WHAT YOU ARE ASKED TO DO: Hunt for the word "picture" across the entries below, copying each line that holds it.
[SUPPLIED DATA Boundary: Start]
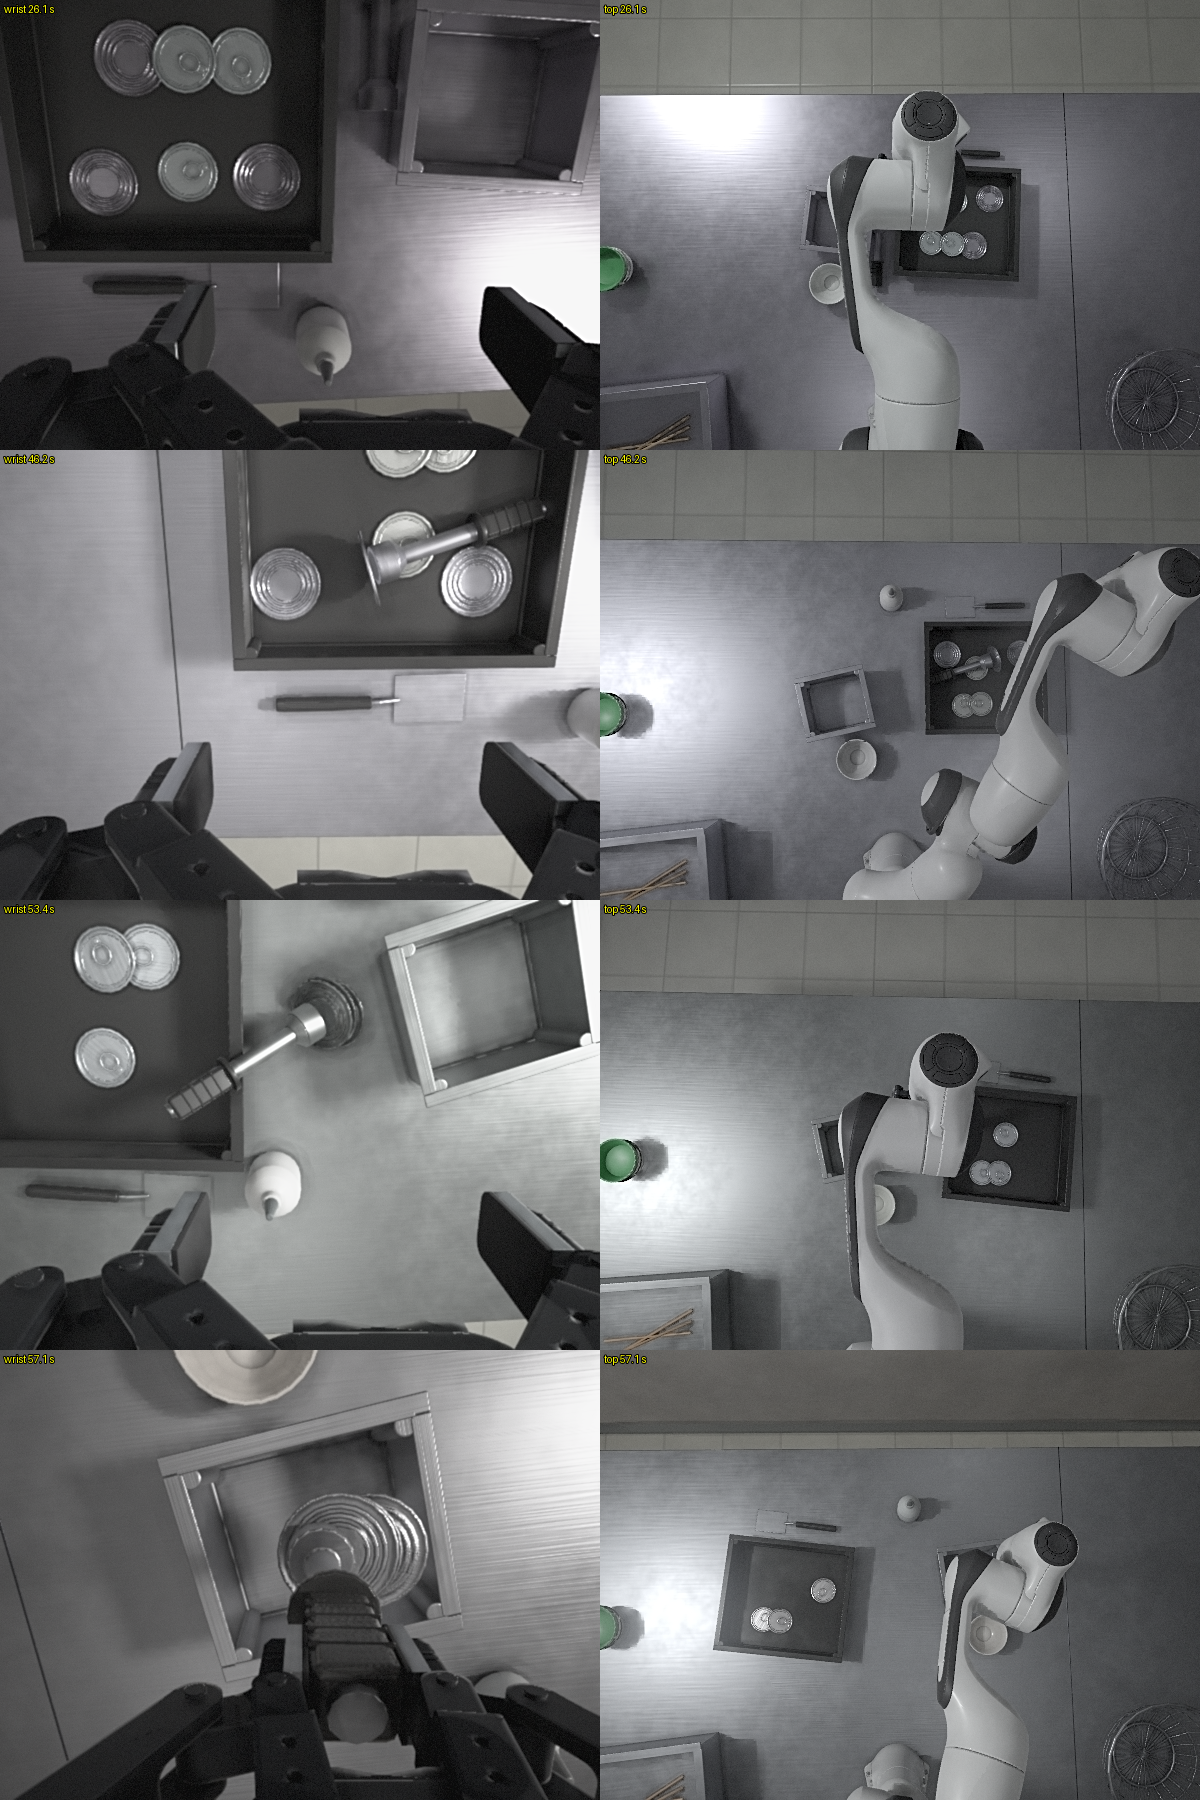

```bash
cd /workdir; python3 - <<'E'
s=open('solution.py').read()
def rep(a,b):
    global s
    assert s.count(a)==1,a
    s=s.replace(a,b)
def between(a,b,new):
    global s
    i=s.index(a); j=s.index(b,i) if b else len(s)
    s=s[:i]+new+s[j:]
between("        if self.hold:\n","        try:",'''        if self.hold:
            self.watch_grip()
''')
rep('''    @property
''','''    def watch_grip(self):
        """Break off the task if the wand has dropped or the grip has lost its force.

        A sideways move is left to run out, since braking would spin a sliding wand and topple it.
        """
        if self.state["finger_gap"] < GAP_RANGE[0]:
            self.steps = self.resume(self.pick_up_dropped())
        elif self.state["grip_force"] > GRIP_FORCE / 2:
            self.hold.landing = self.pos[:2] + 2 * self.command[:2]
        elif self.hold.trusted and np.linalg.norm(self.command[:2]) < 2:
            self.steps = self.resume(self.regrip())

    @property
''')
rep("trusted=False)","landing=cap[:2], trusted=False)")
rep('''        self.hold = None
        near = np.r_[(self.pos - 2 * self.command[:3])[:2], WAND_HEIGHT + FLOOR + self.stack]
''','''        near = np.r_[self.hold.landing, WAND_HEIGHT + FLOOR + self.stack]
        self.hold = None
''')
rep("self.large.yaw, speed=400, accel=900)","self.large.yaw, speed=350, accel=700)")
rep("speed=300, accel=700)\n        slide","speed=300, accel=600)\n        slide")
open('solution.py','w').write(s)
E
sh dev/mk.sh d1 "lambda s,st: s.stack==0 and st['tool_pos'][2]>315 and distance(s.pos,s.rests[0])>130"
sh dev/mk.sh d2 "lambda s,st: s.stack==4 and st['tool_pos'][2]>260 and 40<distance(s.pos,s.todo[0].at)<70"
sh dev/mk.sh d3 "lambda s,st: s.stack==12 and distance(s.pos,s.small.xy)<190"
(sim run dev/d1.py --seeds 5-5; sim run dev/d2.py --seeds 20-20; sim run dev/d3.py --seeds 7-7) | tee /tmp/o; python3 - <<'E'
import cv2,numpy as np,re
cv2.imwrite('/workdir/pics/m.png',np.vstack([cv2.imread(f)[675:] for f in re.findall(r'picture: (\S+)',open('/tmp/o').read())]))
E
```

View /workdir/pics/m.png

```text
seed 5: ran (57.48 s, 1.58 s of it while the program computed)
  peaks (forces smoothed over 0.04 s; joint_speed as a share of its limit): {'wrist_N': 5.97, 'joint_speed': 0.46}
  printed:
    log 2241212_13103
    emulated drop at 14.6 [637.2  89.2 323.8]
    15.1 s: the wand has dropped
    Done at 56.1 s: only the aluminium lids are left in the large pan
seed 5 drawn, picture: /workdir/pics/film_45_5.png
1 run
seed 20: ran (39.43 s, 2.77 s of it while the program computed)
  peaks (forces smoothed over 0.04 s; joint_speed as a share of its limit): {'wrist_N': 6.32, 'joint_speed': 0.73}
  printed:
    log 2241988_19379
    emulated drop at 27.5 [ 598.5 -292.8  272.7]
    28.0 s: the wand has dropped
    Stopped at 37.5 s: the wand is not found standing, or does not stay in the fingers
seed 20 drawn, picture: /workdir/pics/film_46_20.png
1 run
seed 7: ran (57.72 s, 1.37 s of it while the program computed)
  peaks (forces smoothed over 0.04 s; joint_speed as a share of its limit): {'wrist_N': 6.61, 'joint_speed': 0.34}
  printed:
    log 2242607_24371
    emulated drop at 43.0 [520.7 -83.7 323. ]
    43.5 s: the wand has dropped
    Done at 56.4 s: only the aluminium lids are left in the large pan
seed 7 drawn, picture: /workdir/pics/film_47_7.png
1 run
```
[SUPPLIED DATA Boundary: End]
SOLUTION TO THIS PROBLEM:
cv2.imwrite('/workdir/pics/m.png',np.vstack([cv2.imread(f)[675:] for f in re.findall(r'picture: (\S+)',open('/tmp/o').read())]))
seed 5 drawn, picture: /workdir/pics/film_45_5.png
seed 20 drawn, picture: /workdir/pics/film_46_20.png
seed 7 drawn, picture: /workdir/pics/film_47_7.png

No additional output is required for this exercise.